Вилм сжимал еще что-то в кулаке.
— Однако, изучив эти последние осколки под микроскопом, я обнаружил еще кое-что. — Вилм по-прежнему не разжимал пальцы и продолжал: — Одну вещь, присутствие которой в кабине было совершенно необъяснимо.
Волна адреналина сотрясла все мое тело, и я вдруг понял, что именно мне скажет сейчас Вилм. И все же я прорычал:
— Что же это, черт побери?
Шалом медленно разжал пальцы и произнес:
— Алмаз.
22
Из лаборатории Ленфельда я вышел чуть живой. Получилось, что открытие Шалома Вилма прямиком вывело меня туда, куда я до сих пор запрещал заходить даже своему воображению.
Макс Бём занимался контрабандой алмазов, и аисты служили ему курьерами.
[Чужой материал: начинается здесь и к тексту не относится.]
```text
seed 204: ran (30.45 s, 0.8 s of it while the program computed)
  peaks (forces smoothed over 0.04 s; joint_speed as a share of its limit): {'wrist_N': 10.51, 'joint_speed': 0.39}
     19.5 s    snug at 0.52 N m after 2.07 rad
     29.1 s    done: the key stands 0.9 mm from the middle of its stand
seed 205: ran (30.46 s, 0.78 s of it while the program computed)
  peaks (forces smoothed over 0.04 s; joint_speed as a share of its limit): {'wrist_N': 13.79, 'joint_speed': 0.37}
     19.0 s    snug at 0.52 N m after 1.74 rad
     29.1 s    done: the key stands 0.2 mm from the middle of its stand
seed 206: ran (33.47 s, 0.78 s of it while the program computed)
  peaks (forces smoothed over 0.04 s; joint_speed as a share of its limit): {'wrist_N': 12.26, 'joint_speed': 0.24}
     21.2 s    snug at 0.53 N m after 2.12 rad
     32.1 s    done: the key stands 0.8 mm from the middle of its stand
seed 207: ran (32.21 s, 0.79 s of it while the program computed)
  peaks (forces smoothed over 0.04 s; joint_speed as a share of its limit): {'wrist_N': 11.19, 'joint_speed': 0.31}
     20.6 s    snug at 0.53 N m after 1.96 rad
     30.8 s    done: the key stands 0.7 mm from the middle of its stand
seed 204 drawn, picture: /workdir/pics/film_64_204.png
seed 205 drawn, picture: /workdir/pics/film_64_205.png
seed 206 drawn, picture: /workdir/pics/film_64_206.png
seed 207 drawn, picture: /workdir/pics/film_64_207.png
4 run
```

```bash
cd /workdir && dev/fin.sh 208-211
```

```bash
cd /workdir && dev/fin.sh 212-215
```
Его схема была исключительно остроумной, великолепной, безупречной. Я уже знал достаточно, чтобы представить себе, как она выглядела. Судя по тому, что сообщил мне Дюма, старина Макс дважды работал в алмазной отрасли: с 1969-го по 1972 год в Южной Африке, а с 1972-го по 1977 год — в Центральной Африке. Параллельно инженер изучал аистов и наблюдал за их миграциями, представлявшими собой постоянную авиалинию, связывающую Африку с Европой. Интересно, когда ему пришло в голову, что можно использовать птиц как курьеров? Неизвестно. Ясно одно: покидая Центральную Африку в 1977 году, Бём уже имел организованную сеть поставок — по крайней мере, на западном направлении. Достаточно было иметь несколько сообщников в ЦАР: втайне от руководства алмазных приисков они изымали самые красивые алмазы и в конце зимы прятали их в колечках на лапках аистов. У камней «вырастали крылья», и они беспрепятственно перелетали через границы.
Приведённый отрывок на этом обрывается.